天使のセラと悪魔のイデルが仲良く同居しているひかるの家に、仕事で家を離れていた父親が帰ってきた。守護天使のセラの目から見ても隙がなく、理力でセラについての認識を書き換えようにも跳ね返されてしまうという只者ではない空気に戸惑いながら、それでもセラたちのことを歓迎してくれた。
そんな平和な時間を過ごしている最中、悪魔のカルマが、わら人形マスコットなるものを街にばら撒き始めて……

ひかるにかけられた呪いを解くために、癒し天使のセラが空回りしながらも奔放するラブコメシリーズの第三弾。今回は、ダウナーな気分になるというマスコット人形の呪いを解くために、セラたちが代わりとなるマスコット人形を作ることになって、というお話です。
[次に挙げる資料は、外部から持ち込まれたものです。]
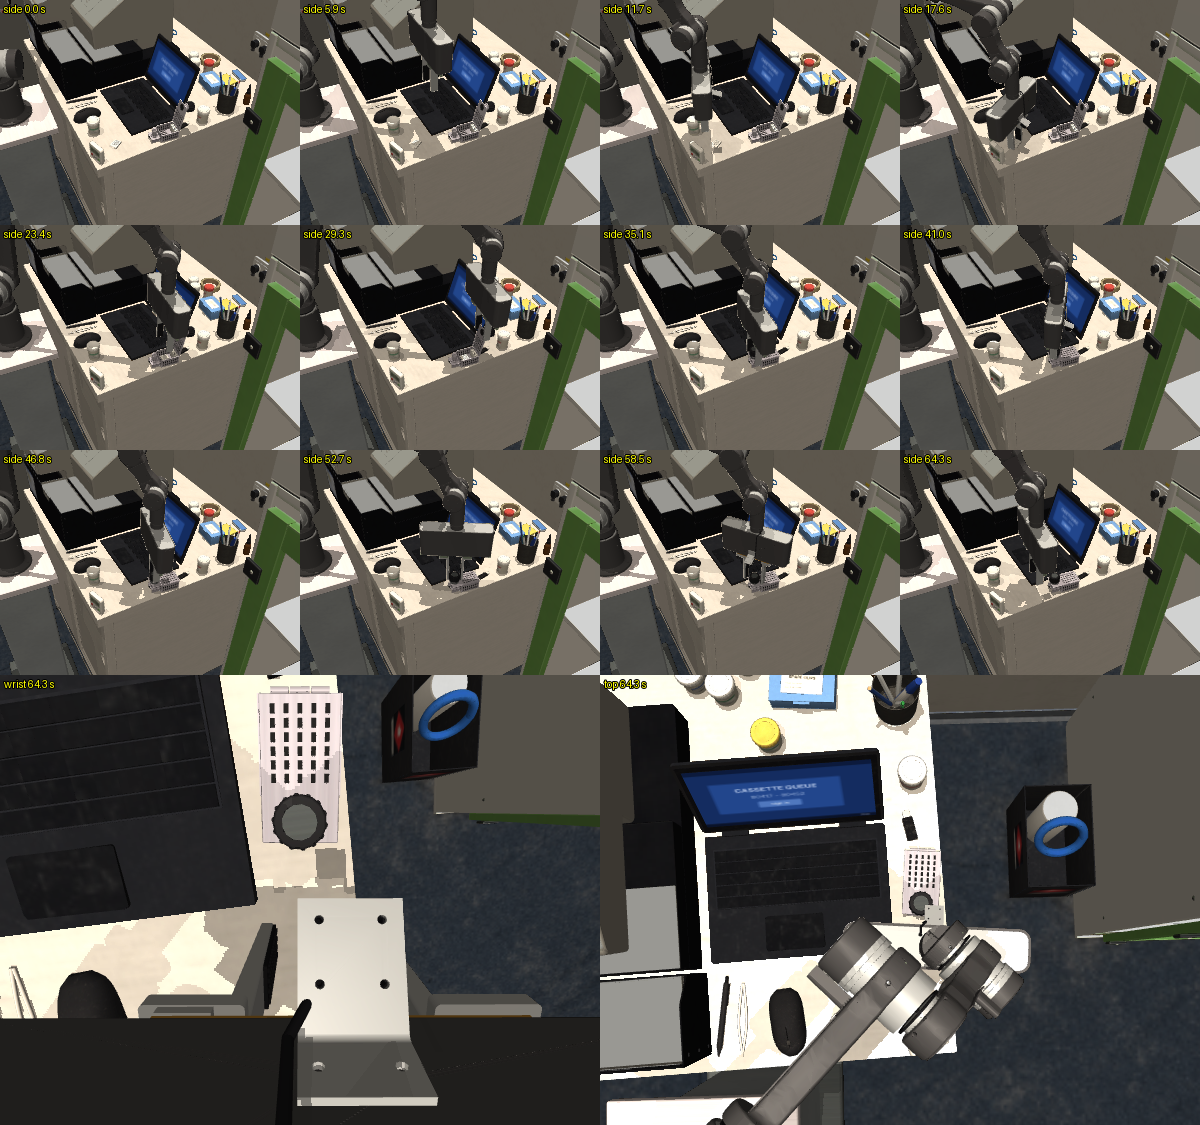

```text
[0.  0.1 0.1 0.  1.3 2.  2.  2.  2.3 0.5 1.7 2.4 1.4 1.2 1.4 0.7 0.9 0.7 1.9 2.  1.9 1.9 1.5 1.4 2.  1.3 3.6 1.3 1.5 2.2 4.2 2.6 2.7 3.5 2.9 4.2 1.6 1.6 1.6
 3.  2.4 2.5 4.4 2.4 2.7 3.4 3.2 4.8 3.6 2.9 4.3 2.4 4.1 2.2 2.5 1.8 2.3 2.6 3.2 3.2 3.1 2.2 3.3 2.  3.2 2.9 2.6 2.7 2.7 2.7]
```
いやあ、いいなあ。こういう力の抜けたお話。ぬいぐるみの可愛さやもふもふ感に、人間や天使たちが虜となって、他のことに気力が向かなくなっていくって、どんなんだよ!とツッコミを入れつつ、読んでるとぬいぐるみが欲しくなってくるなあ。もふもふしたい。

対抗するぬいぐるみを作るために、セラが慣れない変身の術を使って小動物等のモデルとなり、インスピレーションを受けたイデルがデザインをし、千景が縫い上げるという、皆でひとつのものを作り上げていく過程は、意外な一面も見えたりして面白かったですね。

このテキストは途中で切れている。